Pelan aku pejamkan mata, menghirup udara di sore ini terasa begitu menenangkan. Bibirku tersungging tipis. Pasti aku terlihat begitu cantik. Beruntungnya tidak ada siapa-siapa di sini. Di pematang sawah seluas ini. Hanya ada aku, dan ... Kisah yang harus usai selepas petang.

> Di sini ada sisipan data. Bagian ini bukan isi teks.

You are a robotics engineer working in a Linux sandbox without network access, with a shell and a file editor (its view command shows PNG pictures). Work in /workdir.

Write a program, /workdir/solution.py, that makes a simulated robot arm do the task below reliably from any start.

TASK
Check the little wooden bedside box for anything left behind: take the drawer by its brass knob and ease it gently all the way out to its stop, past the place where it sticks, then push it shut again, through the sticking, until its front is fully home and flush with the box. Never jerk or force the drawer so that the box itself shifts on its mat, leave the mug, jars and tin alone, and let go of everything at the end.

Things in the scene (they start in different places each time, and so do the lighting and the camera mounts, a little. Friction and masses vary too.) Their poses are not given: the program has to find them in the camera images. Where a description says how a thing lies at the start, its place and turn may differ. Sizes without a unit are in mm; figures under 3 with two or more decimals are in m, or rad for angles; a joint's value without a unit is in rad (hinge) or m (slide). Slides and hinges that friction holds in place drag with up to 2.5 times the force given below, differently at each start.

Hummmhh ... lama sekali aku tidak merasakan suasana seperti ini setelah lama tinggal di Ibukota. Hidup sebagai anak kost, yang sehari-harinya disibukan dengan bekerja sebagai pelayan, membuat aku lupa rasanya menikmati santai. Namun hari ini, di sini, di kampung halaman, aku bukan sedang liburan. Melainkan hanya ingin menyelesaikan urusan. Sebuah keuntungan besar, majikanku memberiku izin cuti panjang. Memang, selama dua tahun kebelakang, aku tidak bisa pulang. Alasannya sebab pandemi yang kisahnya tak kunjung usai. Menyedihkan.
Aku menarik napas dalam-dalam, lalu menghembuskannya secara perlahan. Rumit sekali masalahku ini. Bagi sebagian orang mungkin akan mudah mengambil keputusannya. Tanpa mempertimbangkan hal lain, aku juga bisa sebenarnya. Susah memang mempunyai karakter pemikir. Ah, atau mungkin memang sudah ada pada masanya saja. Semua orang juga pasti ada di titik ini, di titik serumit ini mempertimbangkan masalah. Tidak pernah terpikirkan memang jika aku telah sampai pada titik sebuah pendewasaan. Semua berawal sejak masa sekolahku.
****
Sebuah jam weker berbunyi cukup nyaring. Aku sadar ini sudah jam lima subuh. Tapi aku malas beranjak dari tempat tidur untuk sekadar mematikan jam weker yang biasa Ayah taruh di atas nakas. Kebiasaan. Padahal semalam sebelum aku terlelap tidur, aku sembunyikan jam weker itu di bawah bantal. Selalu saja Ayah tahu, dan akan Ayah pindahkan. Bodo amat ah, aku malas bangun. Masih ngantuk. Tapi lama-lama semakin mengganggu saja suara nyaringnya. Ini sempurna membuat kantuk ku hilang—memang, tapi berubah menjadi kesal.
Aku menyerah. Aku memaksa badanku untuk bangkit akhirnya. Aku menyibak selimut, dan duduk di ranjang. Beberapa detik aku menatap jam weker kuning itu. Ingin rasanya melemparnya dengan bantal. Dengan rasa kesal, dan malas, aku turunkan egoku. Aku beranjak dari tempat tidurku, berjalan menghampiri jam weker itu.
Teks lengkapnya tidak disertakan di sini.